I won't cheap your experience by trying to apologize. Here's my story:

I was introduced to god via my mom. She read use bible study books from some source and asked us (me and my brother) the questions at the end from maybe 4 to 8.

Then she made the core mistake. She sent us somewhere we could ask questions, instead of being told to reread the chapter till we got bored and said we understand. It took me 5 minutes (admittedly not the first 5 Minutes, we had a meet and greet, and art class, lunch, and then...) with a preacher (note the generalization, I do not know what to call him since his title, denomination, name has faded from my memory).

He proceded to launch into a god speech.

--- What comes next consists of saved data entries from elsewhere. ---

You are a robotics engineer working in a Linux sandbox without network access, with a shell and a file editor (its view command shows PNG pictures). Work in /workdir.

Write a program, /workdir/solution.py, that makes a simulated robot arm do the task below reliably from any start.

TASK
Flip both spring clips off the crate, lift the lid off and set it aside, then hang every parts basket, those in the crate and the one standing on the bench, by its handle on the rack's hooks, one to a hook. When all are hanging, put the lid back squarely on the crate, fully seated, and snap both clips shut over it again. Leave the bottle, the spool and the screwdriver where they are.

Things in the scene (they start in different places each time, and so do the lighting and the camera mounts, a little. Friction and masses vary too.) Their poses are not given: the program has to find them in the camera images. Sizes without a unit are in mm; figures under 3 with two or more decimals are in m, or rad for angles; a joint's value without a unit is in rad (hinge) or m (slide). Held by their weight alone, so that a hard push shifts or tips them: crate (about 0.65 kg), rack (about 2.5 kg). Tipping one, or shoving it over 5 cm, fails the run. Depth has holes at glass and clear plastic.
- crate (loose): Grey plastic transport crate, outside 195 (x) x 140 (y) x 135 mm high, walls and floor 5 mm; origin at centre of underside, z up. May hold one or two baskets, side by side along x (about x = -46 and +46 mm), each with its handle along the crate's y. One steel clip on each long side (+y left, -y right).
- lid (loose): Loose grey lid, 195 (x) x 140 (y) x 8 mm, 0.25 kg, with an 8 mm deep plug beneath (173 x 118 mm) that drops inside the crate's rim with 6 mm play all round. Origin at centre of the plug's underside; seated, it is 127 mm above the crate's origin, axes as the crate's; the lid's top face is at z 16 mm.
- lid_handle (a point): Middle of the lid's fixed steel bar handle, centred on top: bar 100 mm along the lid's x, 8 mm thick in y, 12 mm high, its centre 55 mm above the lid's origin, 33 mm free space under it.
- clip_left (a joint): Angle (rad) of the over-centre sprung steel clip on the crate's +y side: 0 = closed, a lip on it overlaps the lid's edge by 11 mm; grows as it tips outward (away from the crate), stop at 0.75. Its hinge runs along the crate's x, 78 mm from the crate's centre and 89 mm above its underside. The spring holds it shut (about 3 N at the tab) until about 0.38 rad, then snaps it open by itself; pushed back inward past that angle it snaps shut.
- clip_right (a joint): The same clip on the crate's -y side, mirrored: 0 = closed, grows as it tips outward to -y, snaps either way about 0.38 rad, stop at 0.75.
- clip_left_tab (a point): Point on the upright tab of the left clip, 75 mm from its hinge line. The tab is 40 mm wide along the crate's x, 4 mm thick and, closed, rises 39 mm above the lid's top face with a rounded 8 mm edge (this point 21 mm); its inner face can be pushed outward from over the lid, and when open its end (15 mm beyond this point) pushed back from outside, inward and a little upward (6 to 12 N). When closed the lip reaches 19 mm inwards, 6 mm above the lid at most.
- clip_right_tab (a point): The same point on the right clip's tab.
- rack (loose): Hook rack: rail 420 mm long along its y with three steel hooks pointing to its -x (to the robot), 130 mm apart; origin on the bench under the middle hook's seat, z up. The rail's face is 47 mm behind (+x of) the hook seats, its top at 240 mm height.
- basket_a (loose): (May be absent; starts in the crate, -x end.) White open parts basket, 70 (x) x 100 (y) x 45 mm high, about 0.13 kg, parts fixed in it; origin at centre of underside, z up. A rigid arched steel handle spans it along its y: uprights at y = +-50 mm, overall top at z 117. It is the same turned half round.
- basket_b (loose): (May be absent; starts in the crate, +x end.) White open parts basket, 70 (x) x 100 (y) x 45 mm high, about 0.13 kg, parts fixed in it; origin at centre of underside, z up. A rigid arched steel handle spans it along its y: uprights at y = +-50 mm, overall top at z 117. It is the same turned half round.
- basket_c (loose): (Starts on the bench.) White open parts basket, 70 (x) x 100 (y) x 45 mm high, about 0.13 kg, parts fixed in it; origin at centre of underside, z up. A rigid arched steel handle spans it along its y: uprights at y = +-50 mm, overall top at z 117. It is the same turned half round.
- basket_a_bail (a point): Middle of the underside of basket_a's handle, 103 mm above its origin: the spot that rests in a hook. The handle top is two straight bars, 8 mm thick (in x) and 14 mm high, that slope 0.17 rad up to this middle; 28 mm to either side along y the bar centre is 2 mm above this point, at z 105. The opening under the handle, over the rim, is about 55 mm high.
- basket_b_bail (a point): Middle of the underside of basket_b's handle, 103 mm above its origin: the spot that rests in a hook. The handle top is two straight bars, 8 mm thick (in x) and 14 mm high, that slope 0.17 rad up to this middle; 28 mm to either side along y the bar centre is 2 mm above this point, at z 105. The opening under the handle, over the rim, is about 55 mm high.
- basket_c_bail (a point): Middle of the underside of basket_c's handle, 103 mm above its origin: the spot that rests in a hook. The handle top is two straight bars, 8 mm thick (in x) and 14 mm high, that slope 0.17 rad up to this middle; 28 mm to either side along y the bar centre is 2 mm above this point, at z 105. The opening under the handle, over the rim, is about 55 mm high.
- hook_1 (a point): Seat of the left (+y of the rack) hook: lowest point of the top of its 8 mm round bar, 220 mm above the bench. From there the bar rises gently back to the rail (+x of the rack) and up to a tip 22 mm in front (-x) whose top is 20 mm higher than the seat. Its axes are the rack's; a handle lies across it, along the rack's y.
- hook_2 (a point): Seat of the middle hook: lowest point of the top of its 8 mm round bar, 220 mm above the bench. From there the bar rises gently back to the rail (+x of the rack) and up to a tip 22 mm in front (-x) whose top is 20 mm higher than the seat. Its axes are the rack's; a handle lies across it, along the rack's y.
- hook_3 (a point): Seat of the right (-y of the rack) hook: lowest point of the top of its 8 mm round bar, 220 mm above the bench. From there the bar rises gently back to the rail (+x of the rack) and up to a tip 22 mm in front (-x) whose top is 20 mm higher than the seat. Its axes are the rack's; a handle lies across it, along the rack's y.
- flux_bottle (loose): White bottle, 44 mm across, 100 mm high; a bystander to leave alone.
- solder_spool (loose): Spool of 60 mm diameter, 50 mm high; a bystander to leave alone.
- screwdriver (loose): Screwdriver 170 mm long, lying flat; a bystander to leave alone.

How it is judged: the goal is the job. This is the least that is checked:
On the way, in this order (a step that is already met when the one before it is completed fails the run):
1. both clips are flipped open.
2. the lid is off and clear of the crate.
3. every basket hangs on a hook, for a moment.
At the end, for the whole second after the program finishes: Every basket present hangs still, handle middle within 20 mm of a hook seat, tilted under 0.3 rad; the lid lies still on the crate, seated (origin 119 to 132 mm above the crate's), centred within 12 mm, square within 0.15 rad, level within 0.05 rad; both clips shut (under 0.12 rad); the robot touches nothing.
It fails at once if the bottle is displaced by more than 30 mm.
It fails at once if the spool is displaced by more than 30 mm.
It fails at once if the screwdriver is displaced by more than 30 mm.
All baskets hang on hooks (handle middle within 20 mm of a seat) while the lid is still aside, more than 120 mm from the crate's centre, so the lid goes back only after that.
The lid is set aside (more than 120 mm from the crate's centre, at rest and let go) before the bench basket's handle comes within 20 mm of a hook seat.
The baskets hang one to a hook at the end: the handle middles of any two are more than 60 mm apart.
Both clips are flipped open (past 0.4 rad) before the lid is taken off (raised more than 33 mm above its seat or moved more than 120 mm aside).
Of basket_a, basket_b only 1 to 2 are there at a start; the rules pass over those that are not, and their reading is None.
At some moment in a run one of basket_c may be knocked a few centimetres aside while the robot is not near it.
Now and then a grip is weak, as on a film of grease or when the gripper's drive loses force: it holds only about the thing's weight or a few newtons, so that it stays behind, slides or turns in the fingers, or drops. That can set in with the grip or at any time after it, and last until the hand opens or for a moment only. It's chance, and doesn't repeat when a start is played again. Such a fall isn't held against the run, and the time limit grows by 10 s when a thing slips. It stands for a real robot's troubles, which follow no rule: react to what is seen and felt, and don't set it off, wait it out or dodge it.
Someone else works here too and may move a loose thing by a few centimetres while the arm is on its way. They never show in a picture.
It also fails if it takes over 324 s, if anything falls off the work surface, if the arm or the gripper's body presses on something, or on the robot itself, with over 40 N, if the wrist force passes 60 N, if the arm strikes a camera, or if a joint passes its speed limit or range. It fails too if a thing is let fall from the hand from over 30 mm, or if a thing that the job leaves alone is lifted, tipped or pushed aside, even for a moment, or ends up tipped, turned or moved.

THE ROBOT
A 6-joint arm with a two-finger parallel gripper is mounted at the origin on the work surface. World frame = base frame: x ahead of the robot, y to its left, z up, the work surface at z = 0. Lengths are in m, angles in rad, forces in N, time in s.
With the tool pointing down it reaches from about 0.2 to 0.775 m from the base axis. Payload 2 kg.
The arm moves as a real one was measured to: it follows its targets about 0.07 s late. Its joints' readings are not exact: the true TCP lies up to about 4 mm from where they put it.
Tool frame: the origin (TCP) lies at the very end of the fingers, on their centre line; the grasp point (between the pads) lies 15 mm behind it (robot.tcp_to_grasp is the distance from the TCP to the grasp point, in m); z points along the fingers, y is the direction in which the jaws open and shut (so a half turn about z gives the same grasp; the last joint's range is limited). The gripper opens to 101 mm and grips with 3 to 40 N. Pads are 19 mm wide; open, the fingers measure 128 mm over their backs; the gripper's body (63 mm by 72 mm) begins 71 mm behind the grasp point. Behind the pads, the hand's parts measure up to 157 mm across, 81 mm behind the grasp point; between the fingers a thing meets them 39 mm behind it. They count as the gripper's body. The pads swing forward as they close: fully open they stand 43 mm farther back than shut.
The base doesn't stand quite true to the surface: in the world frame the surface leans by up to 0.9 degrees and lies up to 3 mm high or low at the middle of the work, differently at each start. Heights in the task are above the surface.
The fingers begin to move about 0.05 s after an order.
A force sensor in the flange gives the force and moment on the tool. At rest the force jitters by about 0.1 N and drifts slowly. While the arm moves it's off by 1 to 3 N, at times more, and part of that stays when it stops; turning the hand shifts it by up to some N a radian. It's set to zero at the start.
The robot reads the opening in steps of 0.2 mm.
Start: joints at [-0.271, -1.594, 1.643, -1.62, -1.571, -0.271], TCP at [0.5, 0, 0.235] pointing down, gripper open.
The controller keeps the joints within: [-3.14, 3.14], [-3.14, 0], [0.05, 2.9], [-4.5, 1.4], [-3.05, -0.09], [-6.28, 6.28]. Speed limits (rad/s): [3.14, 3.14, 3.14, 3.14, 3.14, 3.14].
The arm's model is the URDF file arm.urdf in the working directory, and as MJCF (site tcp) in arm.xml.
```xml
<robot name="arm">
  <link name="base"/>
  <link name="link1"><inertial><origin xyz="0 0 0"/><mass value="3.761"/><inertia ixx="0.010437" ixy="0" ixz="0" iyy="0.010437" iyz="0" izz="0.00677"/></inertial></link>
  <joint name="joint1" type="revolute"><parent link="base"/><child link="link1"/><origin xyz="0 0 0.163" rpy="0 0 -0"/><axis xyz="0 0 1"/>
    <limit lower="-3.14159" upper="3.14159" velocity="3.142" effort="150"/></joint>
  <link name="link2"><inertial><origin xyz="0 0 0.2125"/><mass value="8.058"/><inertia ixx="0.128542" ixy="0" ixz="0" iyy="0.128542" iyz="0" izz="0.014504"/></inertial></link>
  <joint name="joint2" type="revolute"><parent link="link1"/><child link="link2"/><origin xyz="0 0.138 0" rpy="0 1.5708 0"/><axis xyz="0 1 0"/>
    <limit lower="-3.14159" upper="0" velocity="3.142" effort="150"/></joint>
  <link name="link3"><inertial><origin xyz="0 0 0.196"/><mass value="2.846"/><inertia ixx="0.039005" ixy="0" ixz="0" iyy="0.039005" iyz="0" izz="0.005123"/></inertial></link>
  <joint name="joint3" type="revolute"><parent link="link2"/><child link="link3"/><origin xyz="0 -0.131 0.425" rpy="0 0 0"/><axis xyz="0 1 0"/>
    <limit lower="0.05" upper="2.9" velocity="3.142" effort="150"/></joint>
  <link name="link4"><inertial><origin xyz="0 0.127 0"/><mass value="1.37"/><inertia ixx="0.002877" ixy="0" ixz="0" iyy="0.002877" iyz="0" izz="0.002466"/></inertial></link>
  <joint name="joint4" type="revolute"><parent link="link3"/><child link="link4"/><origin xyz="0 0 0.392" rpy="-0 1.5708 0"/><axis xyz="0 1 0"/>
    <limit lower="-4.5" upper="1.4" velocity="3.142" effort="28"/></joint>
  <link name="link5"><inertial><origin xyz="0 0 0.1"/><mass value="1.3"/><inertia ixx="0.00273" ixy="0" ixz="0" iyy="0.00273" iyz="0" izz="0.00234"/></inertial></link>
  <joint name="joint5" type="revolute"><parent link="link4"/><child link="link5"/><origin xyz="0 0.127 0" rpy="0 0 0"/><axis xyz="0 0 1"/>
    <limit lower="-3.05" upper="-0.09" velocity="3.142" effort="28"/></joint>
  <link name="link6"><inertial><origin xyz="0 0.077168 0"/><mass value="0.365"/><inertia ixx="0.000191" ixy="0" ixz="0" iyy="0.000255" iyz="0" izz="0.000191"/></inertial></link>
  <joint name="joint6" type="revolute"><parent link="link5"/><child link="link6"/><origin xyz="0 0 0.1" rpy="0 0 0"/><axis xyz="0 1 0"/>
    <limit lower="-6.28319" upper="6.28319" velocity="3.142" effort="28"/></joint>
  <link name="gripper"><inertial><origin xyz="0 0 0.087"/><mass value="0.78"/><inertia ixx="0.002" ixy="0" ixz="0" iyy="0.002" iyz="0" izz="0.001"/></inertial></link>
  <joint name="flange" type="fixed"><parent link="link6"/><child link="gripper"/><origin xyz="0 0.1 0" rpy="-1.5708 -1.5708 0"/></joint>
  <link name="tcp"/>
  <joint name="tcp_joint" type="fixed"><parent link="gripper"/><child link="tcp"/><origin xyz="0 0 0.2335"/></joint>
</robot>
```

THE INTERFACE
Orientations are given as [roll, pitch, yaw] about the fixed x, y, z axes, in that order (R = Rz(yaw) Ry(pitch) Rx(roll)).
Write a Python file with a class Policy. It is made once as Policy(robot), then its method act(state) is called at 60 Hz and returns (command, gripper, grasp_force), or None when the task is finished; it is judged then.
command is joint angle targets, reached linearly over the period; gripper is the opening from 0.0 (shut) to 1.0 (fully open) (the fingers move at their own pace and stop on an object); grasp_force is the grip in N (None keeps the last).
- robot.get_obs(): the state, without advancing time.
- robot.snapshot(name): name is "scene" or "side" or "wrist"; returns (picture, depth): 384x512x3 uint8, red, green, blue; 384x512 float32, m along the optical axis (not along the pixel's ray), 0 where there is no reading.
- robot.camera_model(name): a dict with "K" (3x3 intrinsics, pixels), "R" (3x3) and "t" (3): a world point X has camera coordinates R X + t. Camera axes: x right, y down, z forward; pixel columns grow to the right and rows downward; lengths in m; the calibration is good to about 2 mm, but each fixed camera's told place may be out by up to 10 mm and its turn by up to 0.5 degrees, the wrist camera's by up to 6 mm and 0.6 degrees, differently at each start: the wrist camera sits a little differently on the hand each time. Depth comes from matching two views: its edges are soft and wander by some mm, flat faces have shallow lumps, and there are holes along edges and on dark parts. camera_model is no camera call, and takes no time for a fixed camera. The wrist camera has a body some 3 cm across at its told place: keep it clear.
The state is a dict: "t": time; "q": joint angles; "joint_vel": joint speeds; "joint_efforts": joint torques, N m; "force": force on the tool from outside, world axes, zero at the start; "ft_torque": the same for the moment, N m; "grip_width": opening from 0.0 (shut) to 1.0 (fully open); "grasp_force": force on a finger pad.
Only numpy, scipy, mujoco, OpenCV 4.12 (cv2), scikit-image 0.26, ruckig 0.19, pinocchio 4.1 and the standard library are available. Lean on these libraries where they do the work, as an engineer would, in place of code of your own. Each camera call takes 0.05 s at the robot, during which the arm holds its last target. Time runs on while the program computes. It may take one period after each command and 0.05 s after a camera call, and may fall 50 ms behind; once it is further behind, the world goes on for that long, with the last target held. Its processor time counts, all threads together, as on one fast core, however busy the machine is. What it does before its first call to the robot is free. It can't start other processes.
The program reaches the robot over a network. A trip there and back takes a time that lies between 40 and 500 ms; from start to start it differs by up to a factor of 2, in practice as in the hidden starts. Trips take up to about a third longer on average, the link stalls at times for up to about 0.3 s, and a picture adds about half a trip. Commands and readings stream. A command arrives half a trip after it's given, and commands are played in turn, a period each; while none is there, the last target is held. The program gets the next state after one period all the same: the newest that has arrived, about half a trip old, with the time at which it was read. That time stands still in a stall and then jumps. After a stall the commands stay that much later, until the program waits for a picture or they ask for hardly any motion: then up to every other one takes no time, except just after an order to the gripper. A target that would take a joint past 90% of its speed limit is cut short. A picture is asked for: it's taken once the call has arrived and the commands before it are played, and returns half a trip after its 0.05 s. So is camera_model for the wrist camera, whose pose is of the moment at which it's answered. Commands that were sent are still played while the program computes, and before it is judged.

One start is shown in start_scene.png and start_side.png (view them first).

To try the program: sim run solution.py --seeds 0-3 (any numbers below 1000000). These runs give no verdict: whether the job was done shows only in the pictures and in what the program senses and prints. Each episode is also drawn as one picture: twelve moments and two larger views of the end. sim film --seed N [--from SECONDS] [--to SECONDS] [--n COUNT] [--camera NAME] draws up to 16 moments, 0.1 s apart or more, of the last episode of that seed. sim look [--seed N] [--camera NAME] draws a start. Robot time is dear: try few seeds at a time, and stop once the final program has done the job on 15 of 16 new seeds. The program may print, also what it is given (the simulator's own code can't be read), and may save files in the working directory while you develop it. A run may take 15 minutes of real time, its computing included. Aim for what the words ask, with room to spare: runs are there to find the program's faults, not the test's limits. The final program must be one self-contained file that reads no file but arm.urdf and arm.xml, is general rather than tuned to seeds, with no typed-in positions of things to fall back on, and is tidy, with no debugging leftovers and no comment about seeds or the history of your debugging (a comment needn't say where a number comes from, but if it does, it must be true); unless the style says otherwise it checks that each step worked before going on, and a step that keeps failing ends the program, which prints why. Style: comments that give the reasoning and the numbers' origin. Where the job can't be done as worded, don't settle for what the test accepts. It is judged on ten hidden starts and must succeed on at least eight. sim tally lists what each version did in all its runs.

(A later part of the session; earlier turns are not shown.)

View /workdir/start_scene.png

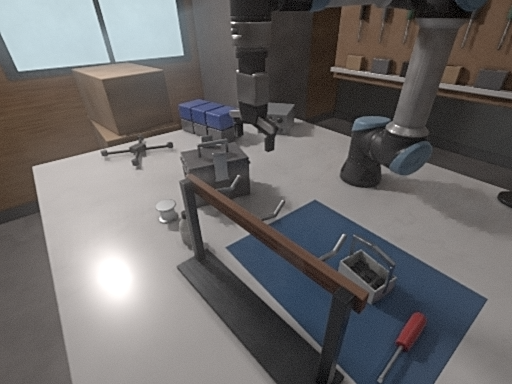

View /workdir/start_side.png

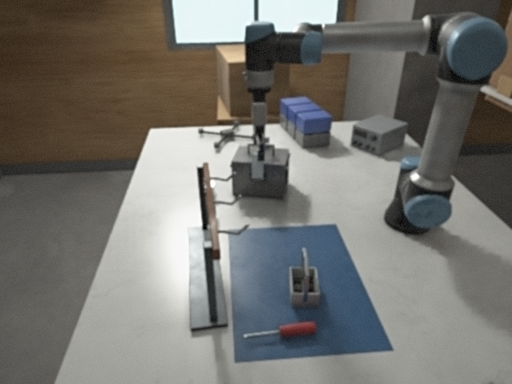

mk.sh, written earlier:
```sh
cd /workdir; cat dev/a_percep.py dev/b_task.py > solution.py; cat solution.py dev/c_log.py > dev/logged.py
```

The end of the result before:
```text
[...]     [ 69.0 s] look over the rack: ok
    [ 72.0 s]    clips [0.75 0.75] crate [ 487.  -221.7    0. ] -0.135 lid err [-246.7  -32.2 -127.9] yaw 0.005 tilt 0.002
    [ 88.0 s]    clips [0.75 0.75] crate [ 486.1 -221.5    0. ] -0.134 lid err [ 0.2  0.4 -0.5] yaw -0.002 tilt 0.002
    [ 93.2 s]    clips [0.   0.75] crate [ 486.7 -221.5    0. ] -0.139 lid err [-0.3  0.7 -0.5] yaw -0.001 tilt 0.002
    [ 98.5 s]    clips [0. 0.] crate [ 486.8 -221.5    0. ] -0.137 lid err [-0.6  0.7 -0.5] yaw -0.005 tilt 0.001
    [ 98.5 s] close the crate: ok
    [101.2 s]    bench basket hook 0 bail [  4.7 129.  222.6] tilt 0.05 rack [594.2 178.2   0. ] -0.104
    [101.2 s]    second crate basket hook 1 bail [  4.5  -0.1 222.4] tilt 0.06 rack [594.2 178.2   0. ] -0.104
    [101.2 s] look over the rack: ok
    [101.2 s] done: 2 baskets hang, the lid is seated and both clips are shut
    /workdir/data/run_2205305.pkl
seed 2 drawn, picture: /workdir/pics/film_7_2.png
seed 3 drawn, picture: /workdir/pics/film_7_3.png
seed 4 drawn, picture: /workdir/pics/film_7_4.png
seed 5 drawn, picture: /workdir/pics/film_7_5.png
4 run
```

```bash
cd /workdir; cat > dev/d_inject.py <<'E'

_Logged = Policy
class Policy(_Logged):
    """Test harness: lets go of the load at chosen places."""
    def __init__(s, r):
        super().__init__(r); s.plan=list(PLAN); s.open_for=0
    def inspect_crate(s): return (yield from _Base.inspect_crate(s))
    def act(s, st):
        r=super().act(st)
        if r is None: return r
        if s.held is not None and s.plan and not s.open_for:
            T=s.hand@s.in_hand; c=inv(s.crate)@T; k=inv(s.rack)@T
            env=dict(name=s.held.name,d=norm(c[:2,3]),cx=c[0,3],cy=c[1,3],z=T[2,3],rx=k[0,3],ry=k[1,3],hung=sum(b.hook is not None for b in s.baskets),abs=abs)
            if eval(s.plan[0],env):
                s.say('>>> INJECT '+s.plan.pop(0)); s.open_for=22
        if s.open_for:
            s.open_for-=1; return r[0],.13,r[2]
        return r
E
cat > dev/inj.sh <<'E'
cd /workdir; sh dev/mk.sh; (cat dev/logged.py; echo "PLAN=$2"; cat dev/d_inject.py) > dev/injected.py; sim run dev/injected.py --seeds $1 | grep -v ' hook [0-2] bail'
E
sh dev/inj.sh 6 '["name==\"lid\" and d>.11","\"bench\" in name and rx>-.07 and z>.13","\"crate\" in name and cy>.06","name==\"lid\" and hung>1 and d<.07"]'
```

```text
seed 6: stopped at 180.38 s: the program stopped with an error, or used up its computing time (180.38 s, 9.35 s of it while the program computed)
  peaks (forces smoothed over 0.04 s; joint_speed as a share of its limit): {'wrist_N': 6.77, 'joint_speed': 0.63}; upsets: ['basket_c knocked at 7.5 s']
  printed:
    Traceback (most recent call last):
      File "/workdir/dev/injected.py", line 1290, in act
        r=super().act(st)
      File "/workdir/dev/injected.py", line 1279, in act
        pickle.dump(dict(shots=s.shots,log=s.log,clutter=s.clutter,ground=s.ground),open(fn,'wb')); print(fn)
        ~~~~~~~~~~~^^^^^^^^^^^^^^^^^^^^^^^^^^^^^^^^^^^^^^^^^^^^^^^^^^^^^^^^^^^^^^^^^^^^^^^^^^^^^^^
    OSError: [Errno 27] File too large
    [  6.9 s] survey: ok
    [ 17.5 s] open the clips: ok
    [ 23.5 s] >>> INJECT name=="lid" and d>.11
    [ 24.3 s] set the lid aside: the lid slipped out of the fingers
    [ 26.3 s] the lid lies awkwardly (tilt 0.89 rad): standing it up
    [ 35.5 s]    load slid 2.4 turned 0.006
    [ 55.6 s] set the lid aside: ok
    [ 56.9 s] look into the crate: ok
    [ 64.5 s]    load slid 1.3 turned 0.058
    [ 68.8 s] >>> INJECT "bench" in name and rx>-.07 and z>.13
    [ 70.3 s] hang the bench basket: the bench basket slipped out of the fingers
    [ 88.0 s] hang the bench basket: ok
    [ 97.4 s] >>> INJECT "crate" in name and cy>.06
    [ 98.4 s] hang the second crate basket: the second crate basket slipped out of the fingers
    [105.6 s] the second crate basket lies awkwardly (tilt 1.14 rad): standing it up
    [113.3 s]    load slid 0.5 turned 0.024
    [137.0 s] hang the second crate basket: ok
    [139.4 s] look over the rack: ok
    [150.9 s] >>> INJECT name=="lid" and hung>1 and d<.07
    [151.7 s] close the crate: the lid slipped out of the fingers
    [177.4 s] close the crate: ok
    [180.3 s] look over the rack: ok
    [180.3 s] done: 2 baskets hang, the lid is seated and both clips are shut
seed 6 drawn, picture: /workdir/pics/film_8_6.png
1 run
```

I do not remember this other than a basic "god is good argument".

I do clearly remember that he told me god answers all prayers Yes, no, maybe where his answers. It took me milliseconds to determine that was all possible answers where his answers. So the incredible stories I had grown up with where in doubt. A child's logic demanded answers.

In less then a minute of hearing that I was an atheist, log before I even knew the word.

But on the plus side I learned I liked painting and biology that summer. Painting from the art class, biology from the crayfish in the stream behind the church.

I'd say positive gain. I shred a false religion (minus one desperate attempt to believe in teens) and learned two life long intrests. Thanks church!

Offline ;)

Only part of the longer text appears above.